Para investigar y conocer debidamente el Cristianismo, no debemos dirigirnos únicamente a la Biblia, sino conocer y estudiar, por ejemplo, a los Padres del Desierto, los gnósticos, los evangelios apócrifos; a los místicos como San Juan de la Cruz, el Maestro Eckhart; movimientos como el quietismo, el priscilianismo, etc.

Si nos interesamos por el sufismo, aparte de conocer un poco El Corán, podemos estudiar a Rumi, Ibn Arabi, Al Ghazali, Rabi’a, etc. O incluso, en este caso y también en el de la Cábala, conocer mínimamente el funcionamiento de sus lenguajes sagrados, ya que esconden muchos conocimientos esotéricos que a primera vista no son visibles.

Tendemos al reduccionismo y al simplismo, y esto conlleva un modo de percepción que no se asemeja con la complejidad de cualquier elemento de lo que existe. Precisamente, en los ejemplos mencionados, nos encontramos con una milenaria trayectoria histórica y un amplísimo acervo teológico, místico y filosófico. Reducir al Cristianismo a una mezcla de la Biblia, Jesús, la Trinidad y unos cuantos personajes destacados para luego concluir en que es la religión de la Salvación o una simple creación política para controlar al pueblo, es propio de un simplismo que no nos permite tener el contexto apropiado de dicha religión. Del mismo modo, cabe decir que el Islam no es una religión de fanáticos que siembran el terror y que rezan mucho.

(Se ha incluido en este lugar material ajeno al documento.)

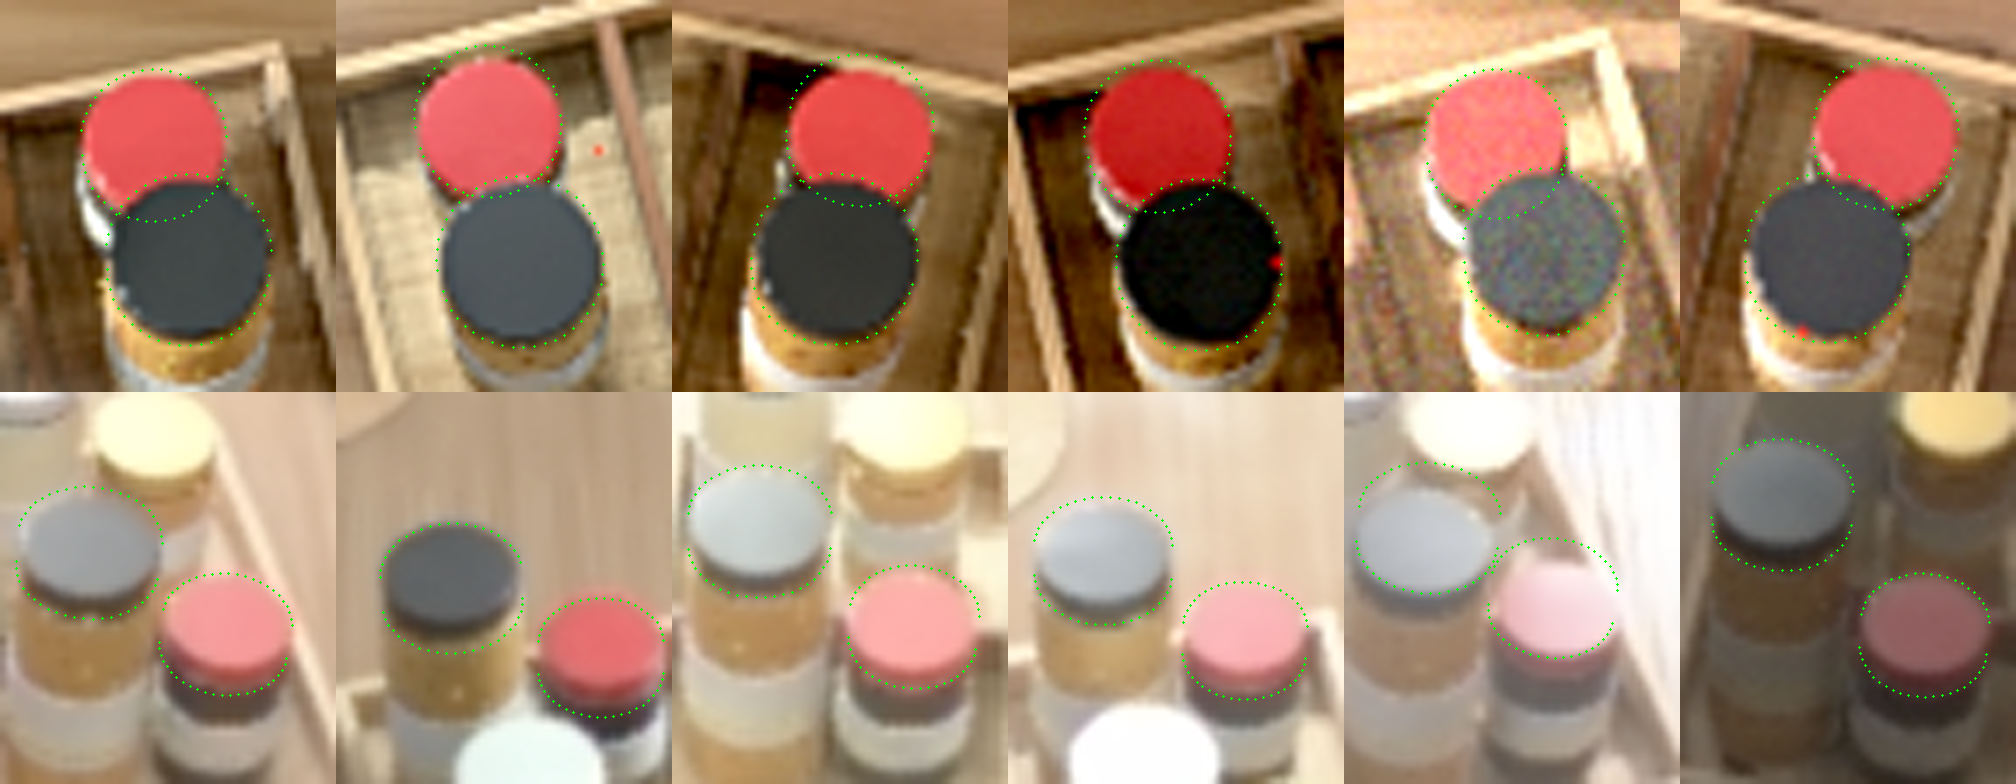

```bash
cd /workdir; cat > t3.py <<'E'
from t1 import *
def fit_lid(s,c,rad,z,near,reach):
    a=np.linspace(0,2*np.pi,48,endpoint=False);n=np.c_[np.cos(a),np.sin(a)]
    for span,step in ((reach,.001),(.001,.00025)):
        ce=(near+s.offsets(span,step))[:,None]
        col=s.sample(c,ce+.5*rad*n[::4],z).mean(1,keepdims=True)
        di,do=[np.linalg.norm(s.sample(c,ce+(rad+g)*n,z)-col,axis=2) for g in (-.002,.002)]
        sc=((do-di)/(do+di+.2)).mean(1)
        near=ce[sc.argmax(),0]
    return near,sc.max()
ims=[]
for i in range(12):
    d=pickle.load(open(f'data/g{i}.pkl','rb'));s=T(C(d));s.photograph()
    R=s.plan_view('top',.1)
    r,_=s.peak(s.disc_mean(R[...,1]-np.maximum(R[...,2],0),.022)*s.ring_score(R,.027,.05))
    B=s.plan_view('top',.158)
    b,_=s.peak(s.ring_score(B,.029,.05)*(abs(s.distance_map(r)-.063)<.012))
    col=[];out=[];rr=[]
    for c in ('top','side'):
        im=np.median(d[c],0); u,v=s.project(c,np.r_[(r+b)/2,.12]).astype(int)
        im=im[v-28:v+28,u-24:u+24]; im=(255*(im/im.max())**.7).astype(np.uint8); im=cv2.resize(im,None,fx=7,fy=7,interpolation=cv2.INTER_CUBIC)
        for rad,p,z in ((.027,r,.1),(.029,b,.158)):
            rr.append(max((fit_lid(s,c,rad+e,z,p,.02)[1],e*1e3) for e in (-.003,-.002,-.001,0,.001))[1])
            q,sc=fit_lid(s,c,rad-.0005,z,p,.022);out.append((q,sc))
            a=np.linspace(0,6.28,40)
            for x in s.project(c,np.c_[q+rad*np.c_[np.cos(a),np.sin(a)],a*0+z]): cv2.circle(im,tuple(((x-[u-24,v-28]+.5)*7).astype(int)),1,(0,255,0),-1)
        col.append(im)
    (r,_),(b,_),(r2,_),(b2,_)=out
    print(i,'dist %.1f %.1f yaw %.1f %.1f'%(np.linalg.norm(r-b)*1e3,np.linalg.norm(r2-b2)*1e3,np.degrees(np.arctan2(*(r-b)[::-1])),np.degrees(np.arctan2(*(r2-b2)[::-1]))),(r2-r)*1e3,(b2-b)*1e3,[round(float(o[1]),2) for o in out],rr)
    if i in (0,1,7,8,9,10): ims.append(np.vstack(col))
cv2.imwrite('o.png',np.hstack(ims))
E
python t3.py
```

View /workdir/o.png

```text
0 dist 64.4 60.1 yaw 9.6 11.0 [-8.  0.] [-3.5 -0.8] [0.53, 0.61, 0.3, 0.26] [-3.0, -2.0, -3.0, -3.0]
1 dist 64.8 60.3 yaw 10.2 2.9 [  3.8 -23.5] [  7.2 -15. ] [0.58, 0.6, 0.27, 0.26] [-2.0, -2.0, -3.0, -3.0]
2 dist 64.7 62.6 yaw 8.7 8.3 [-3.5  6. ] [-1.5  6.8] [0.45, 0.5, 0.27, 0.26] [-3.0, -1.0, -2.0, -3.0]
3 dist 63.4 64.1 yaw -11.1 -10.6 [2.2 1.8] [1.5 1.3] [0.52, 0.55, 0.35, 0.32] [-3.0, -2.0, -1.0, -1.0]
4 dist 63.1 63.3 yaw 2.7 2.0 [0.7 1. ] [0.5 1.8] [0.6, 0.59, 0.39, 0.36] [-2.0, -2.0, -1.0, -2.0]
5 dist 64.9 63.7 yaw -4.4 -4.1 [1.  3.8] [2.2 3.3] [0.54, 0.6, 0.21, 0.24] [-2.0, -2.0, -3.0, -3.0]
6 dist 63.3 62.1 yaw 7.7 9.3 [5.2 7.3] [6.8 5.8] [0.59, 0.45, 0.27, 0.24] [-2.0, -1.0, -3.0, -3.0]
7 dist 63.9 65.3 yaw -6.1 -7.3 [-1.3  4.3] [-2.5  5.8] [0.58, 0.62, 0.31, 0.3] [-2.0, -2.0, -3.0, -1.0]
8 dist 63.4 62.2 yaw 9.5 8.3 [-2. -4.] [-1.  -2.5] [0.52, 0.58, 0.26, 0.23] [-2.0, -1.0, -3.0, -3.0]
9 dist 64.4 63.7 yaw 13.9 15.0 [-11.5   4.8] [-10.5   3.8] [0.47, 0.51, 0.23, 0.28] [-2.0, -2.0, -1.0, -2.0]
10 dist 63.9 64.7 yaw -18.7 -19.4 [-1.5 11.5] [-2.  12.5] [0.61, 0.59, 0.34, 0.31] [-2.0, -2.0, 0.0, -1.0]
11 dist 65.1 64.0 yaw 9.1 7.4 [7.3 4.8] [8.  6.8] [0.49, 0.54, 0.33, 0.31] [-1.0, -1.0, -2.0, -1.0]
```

Y tampoco podemos decir que el Judaísmo es únicamente una religión materialista en la que unos rabinos estudian la Torá todo el tiempo mientras que otros son banqueros y controlan el mundo.

El estudio de las religiones, las filosofías, el hermetismo, o cualquier otro conocimiento que trate directamente sobre las cuestiones del Espíritu, requiere de minuciosidad, reflexión y respeto. Pero no solo queda ahí. Muchas personas se preguntan sobre la utilidad de la filosofía, las religiones, o el hermetismo. Parece ser que si no es práctico no sirve. Entiéndase aquí “práctico” como el acto de “hacer” algo visible -una meditación, una visualización, una petición-, que mejore la situación presente del individuo. La utilidad del estudio abarca muchos aspectos. Nos proporciona nuevas ideas que antes no habíamos pensado. También puede confirmar experiencias o reflexiones que hemos tenido anteriormente, ampliando nuestro entendimiento sobre su naturaleza. Asimismo, el estudio, siempre que lo hagamos conscientemente, nos inspira; los textos místicos, o incluso filosóficos, nos conectan con lo ontológico: el lenguaje y la letra como apertura del alma hacia el Espíritu. Todo esto resulta, en su conjunto, en un cambio en nuestra percepción. Y no hay mayor “práctica” que el cambio de nuestra percepción, que es el cambio de nuestro modo de vivir la vida.

Por tanto, “lege, lege, lege, relege”, y recordemos, siempre desde la Conciencia, es un acto de cambiar nuestra percepción, un cambio que nos direcciona hacia el Espíritu.